Composite entire functions with no unbounded Fatou components (Q2642158)

Let \(f\) be a transcendental entire function. It is known that the Julia set \(J(f)\) is unbounded, so the Fatou set \(F(f)\) cannot contain a neighborhood of \(\infty\). In response to a question of \textit{I. N. Baker} [J. Aust. Math. Soc., Ser. A 30, 483--495 (1981; Zbl 0474.30023)], \textit{Y. Wang} [Isr. J. Math. 121, 55--60 (2001; Zbl 1054.37028)] showed that if \(f\) has order less than \(1/2\) but positive lower order, every component of \(F(f)\) is bounded.
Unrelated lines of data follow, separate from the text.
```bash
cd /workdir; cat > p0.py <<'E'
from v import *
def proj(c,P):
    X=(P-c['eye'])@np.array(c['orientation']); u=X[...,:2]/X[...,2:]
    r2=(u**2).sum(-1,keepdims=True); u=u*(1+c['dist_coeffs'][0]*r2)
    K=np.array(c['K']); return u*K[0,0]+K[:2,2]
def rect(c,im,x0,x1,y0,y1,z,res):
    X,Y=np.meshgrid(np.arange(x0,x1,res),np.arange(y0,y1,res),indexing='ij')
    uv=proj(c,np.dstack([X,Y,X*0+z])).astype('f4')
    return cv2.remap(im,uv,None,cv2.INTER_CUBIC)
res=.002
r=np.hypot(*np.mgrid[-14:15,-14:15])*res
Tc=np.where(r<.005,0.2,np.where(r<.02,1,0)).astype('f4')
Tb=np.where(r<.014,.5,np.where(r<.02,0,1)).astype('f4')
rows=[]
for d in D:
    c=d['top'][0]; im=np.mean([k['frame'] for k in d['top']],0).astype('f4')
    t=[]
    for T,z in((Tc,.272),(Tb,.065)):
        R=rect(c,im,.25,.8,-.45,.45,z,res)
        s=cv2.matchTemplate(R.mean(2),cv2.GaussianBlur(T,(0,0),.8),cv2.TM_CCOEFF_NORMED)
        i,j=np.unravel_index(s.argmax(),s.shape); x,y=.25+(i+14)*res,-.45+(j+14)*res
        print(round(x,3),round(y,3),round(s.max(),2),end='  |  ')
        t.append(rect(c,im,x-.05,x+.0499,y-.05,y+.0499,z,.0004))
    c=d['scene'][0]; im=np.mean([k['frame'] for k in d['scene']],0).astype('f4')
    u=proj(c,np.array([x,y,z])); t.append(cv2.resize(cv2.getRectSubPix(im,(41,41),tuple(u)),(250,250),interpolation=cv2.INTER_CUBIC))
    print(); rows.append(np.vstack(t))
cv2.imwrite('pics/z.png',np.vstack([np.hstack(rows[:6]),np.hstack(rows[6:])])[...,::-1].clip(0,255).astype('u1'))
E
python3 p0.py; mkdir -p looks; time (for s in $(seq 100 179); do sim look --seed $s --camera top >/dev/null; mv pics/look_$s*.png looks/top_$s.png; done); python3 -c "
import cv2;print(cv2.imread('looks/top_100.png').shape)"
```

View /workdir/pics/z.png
The paper under review considers a class of functions \(\Lambda\) for which for \(\varepsilon> 0\), \(\log L(r, f)> (1-\varepsilon)\log M(r, f)\) for all \(r\) outside a set of logarithmic density zero, and sets \(F= \bigcup_{k\geq 1} F_k\) where \(F_k\) is the set of transcendental entire functions for which \(\log\log M(r, f)\geq(\log r)^{1/k}\). If \(h= f_{N^0} f_{N-1}\circ\cdots\circ f\), where \(f_i\) are in \(F\cap\Lambda\) for \(i= 1,\dots N\), then it is shown that \(h\) has no unbounded Fatou component.